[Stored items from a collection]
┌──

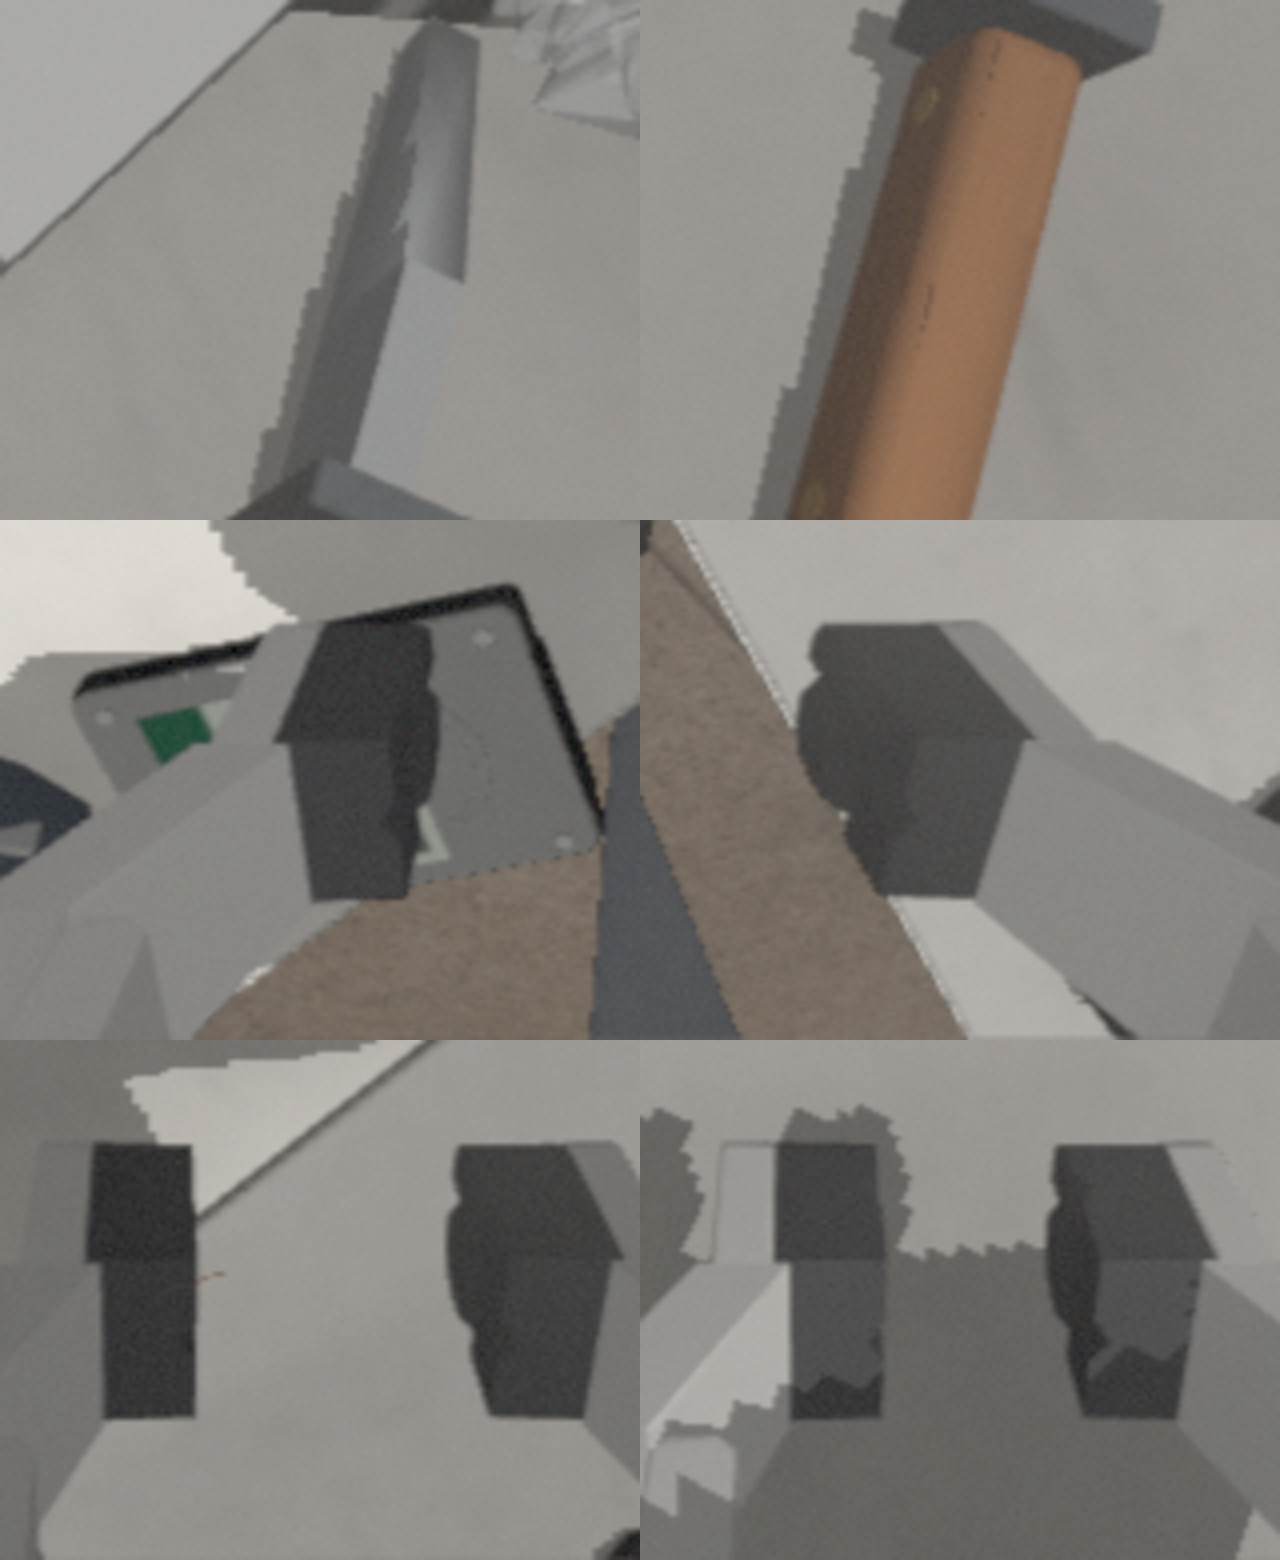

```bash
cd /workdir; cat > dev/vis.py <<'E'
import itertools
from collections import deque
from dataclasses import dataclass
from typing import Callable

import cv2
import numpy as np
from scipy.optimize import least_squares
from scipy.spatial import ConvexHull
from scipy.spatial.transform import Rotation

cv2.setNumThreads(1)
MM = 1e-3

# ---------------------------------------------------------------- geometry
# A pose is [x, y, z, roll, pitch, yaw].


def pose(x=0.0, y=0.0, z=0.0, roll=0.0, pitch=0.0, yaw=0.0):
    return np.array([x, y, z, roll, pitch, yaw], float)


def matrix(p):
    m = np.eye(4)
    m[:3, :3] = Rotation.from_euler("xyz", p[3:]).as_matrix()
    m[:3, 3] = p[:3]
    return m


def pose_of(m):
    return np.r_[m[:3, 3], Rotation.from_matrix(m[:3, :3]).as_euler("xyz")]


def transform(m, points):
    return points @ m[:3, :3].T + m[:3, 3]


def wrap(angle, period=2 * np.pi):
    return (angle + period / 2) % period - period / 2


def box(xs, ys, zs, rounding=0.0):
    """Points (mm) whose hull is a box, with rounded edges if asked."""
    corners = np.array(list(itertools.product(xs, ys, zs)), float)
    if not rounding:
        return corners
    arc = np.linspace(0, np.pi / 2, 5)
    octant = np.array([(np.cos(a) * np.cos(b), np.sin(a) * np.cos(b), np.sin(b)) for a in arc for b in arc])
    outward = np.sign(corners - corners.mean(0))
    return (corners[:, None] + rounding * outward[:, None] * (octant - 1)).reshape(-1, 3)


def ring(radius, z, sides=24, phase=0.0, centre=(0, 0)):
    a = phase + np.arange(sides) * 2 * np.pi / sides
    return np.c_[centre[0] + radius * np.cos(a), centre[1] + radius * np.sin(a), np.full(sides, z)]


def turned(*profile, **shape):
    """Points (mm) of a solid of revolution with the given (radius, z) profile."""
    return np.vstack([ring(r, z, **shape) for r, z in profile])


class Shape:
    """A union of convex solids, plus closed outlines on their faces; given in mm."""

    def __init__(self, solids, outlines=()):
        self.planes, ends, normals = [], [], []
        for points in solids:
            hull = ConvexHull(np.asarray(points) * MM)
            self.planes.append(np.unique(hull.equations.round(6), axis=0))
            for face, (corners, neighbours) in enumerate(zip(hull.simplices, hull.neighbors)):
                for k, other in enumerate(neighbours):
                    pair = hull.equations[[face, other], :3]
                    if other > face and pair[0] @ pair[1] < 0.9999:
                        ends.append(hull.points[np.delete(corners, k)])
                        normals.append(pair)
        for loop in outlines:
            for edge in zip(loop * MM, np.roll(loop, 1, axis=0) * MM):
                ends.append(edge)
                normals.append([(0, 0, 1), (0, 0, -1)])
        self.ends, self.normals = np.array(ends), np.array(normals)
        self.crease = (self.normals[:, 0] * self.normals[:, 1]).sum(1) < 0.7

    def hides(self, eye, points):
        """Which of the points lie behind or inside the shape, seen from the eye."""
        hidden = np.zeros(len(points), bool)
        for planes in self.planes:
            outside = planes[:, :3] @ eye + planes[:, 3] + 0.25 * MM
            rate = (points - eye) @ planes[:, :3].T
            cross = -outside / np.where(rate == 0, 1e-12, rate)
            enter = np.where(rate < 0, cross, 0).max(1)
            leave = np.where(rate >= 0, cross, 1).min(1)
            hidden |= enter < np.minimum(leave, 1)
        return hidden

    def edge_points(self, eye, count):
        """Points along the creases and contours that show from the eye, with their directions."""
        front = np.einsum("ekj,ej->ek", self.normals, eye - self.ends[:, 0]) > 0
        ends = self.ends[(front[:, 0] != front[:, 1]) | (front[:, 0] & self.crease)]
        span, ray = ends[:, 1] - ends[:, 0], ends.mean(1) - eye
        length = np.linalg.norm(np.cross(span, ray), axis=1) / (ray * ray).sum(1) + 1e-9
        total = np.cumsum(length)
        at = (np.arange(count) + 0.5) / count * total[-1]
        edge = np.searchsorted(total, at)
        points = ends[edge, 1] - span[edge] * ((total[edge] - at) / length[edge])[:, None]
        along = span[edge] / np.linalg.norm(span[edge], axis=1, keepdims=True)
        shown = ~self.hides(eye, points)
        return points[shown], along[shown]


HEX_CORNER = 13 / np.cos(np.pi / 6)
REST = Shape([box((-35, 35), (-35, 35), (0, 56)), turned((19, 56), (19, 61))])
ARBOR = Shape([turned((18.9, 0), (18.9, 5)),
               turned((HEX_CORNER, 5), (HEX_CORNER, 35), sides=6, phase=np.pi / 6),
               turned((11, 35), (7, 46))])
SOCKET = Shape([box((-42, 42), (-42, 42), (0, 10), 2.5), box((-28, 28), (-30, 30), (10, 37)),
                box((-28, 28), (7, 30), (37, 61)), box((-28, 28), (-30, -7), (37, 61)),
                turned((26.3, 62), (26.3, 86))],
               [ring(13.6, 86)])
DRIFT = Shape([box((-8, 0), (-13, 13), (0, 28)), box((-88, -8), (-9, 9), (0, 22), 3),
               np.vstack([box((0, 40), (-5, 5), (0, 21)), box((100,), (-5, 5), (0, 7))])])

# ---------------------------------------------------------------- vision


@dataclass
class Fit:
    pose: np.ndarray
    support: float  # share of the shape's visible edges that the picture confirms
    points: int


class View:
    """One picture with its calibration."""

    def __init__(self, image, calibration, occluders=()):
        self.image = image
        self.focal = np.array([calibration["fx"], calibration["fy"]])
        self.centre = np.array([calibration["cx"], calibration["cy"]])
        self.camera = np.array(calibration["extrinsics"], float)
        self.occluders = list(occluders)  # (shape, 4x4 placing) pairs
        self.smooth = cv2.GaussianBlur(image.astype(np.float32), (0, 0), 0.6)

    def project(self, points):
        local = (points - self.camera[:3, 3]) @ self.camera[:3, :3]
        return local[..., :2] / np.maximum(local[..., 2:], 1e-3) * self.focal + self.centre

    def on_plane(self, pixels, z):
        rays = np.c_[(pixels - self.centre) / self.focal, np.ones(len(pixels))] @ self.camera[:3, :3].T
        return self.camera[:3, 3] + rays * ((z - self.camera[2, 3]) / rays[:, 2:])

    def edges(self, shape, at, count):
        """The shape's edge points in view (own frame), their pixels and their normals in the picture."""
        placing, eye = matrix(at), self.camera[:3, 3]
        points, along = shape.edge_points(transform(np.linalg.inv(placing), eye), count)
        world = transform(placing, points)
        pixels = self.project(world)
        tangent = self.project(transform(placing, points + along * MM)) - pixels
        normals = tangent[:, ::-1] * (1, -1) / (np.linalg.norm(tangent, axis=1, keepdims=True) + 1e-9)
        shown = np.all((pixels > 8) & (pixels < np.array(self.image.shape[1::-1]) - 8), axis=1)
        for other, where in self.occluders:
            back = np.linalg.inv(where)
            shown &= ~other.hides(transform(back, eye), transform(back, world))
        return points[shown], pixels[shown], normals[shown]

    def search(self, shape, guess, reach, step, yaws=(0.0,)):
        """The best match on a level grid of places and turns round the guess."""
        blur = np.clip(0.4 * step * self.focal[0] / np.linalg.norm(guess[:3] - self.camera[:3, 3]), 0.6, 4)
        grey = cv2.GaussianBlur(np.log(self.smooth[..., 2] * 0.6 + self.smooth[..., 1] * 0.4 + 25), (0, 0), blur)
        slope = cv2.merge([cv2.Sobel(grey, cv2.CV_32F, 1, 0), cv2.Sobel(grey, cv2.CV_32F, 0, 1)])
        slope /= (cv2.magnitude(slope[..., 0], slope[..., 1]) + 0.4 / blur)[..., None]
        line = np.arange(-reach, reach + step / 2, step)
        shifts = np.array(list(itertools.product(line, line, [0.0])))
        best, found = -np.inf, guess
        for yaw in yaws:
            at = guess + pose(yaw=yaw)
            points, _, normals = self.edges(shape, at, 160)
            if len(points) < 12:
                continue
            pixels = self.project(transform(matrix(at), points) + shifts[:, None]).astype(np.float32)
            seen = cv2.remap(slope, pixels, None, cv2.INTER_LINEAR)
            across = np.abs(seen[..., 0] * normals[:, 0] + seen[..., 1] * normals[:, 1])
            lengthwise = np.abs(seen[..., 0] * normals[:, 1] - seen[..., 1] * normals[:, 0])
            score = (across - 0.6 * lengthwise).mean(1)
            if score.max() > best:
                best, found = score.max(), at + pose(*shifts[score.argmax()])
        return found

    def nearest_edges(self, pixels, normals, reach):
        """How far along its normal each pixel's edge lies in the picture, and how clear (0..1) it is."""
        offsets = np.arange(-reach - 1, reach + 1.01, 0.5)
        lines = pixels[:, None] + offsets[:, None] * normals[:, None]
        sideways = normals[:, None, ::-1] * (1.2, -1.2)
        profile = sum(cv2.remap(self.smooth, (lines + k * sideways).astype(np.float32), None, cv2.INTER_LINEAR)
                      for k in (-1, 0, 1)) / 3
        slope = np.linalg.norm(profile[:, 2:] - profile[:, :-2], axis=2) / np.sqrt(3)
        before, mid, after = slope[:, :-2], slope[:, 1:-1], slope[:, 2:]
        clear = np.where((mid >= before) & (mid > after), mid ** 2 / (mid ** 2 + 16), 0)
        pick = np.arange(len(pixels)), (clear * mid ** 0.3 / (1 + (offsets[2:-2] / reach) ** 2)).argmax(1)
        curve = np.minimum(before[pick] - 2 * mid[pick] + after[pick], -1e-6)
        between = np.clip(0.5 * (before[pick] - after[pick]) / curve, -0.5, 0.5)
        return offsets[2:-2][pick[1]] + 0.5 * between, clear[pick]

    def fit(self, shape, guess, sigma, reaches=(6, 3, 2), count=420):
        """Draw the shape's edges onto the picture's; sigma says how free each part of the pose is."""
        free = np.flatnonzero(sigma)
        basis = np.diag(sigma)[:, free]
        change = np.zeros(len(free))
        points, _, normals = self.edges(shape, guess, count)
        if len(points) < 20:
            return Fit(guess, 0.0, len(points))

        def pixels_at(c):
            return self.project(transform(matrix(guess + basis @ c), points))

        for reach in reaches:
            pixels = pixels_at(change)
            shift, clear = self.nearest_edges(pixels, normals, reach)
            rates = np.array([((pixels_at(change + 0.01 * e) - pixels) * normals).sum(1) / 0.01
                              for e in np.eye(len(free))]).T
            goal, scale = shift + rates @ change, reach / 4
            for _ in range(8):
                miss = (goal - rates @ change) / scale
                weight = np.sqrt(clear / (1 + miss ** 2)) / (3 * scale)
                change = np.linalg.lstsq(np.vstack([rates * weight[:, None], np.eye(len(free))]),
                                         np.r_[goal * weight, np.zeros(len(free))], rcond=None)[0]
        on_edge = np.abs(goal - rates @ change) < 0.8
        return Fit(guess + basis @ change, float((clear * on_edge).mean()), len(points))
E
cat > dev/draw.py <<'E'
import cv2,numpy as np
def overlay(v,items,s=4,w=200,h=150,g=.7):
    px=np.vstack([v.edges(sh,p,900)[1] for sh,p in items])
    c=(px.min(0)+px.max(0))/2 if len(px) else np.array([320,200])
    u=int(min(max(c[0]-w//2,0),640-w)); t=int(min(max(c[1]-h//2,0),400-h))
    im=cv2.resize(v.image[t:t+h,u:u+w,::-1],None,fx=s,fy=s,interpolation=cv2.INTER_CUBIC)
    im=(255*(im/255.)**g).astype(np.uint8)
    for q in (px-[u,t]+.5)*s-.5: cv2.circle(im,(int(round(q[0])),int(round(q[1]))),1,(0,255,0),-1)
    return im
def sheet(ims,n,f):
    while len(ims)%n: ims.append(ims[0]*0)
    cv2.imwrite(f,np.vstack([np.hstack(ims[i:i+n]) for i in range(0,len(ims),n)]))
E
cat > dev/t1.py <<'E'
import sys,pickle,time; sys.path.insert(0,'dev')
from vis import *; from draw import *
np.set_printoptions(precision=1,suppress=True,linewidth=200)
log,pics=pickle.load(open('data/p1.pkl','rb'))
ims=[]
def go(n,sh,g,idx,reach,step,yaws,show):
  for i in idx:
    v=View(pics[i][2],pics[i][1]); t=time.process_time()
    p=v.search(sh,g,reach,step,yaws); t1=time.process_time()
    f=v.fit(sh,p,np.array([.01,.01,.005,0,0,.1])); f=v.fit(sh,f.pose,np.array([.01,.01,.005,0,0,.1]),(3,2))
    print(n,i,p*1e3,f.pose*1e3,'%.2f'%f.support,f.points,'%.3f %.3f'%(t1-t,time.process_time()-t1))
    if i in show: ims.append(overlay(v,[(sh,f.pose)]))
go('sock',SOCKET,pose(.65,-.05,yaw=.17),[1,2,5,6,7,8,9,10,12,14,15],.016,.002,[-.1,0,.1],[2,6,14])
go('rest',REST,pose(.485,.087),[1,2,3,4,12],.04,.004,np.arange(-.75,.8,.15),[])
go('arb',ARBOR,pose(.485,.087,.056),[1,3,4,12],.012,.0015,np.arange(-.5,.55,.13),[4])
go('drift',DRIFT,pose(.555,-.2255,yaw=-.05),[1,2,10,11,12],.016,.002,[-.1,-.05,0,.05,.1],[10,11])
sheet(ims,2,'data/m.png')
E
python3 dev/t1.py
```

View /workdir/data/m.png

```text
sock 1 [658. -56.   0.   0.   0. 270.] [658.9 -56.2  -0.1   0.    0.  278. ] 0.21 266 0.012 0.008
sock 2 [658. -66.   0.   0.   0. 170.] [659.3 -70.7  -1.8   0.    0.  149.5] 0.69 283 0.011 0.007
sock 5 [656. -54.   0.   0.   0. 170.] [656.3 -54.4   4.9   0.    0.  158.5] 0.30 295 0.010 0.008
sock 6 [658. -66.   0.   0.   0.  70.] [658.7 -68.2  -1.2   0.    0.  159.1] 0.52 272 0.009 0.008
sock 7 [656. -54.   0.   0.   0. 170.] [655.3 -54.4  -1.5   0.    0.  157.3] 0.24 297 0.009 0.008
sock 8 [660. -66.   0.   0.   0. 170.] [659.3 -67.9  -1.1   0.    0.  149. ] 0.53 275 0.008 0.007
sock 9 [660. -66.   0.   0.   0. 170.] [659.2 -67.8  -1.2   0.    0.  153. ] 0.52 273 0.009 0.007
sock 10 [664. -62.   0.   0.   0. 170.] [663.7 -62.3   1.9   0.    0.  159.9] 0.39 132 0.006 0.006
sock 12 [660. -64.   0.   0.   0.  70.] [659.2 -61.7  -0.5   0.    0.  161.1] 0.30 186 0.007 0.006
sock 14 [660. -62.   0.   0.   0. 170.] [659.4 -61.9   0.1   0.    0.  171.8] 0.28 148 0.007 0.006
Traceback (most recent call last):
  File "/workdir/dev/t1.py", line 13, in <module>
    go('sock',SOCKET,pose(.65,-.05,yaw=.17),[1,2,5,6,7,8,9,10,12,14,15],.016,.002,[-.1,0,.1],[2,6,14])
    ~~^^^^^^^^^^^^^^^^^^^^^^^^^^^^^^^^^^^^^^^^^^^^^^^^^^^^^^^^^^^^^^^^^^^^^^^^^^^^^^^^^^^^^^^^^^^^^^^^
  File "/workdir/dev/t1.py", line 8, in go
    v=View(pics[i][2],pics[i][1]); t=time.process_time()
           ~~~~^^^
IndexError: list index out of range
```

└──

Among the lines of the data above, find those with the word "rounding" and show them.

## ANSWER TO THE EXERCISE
def box(xs, ys, zs, rounding=0.0):
    if not rounding:
    return (corners[:, None] + rounding * outward[:, None] * (octant - 1)).reshape(-1, 3)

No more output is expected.